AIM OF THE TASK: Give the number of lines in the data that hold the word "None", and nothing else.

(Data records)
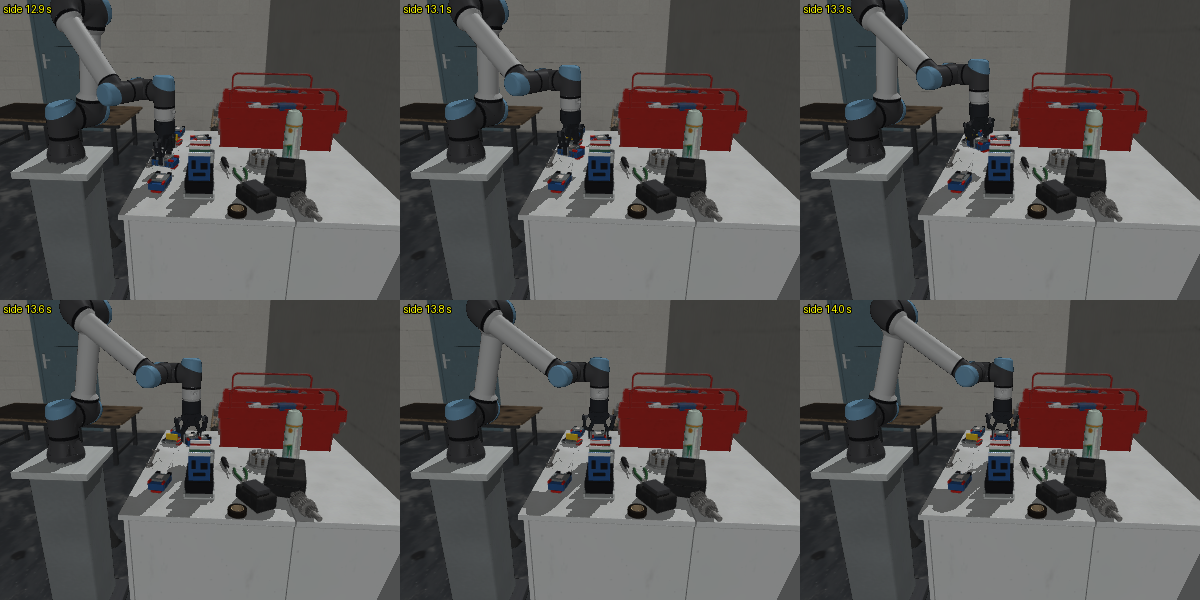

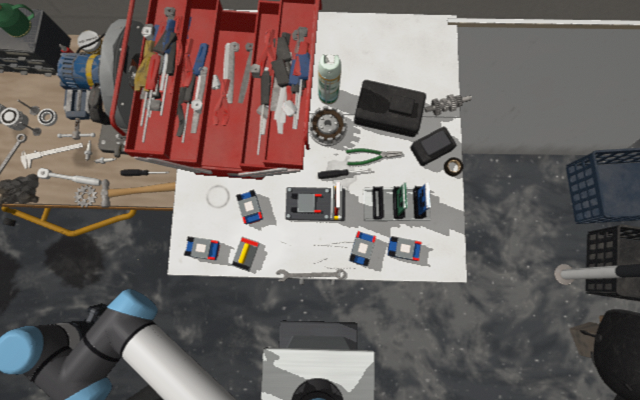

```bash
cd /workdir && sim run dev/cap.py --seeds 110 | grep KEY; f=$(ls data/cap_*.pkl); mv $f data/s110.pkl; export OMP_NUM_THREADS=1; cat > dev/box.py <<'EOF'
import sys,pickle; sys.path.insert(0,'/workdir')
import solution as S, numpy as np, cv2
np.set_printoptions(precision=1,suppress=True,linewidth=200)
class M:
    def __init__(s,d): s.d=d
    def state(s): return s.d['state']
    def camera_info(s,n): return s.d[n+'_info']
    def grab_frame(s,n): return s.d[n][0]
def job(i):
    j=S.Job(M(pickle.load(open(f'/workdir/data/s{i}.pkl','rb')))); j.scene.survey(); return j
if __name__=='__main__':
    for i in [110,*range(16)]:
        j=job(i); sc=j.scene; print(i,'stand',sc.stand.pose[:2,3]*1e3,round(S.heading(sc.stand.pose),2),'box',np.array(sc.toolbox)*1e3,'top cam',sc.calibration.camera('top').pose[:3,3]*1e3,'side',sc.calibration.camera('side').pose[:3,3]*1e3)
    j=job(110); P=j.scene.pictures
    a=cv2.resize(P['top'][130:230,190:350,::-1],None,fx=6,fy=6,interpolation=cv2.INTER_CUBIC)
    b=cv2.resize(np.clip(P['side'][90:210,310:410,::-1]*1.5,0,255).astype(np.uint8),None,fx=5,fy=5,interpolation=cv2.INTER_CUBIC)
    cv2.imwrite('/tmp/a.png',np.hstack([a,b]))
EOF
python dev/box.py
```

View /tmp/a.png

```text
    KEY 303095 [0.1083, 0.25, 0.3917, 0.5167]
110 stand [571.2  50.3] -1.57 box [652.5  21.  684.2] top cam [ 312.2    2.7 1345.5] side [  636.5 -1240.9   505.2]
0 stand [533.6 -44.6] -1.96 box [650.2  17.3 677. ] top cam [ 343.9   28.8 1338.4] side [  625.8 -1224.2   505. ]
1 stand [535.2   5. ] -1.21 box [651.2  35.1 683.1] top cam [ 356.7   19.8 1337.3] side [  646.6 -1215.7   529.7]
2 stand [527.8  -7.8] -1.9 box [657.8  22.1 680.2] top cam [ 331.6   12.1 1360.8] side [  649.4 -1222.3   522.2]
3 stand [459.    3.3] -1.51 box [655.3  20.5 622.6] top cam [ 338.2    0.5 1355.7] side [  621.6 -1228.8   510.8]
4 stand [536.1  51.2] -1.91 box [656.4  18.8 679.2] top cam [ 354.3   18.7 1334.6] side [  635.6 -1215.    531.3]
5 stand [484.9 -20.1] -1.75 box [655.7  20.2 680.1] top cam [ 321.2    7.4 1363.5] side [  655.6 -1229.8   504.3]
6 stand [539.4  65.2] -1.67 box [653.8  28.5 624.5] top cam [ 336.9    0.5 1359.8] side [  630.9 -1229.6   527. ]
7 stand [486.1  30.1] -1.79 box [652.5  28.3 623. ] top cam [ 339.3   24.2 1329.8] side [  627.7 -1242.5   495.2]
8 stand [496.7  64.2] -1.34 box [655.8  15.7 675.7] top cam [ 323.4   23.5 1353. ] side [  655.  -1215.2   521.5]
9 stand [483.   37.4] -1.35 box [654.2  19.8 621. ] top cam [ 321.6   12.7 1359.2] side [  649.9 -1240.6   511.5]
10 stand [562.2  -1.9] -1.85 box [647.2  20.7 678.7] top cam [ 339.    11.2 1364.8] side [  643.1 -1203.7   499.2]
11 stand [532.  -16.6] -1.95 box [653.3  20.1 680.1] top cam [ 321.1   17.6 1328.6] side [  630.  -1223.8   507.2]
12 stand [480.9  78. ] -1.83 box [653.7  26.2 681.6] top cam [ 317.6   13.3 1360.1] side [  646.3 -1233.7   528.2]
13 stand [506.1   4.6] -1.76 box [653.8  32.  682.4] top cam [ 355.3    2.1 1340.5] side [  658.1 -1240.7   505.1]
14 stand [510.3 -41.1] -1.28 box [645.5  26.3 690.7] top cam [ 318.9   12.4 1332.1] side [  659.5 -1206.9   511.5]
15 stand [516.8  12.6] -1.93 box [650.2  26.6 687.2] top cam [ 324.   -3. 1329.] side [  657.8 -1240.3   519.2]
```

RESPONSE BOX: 2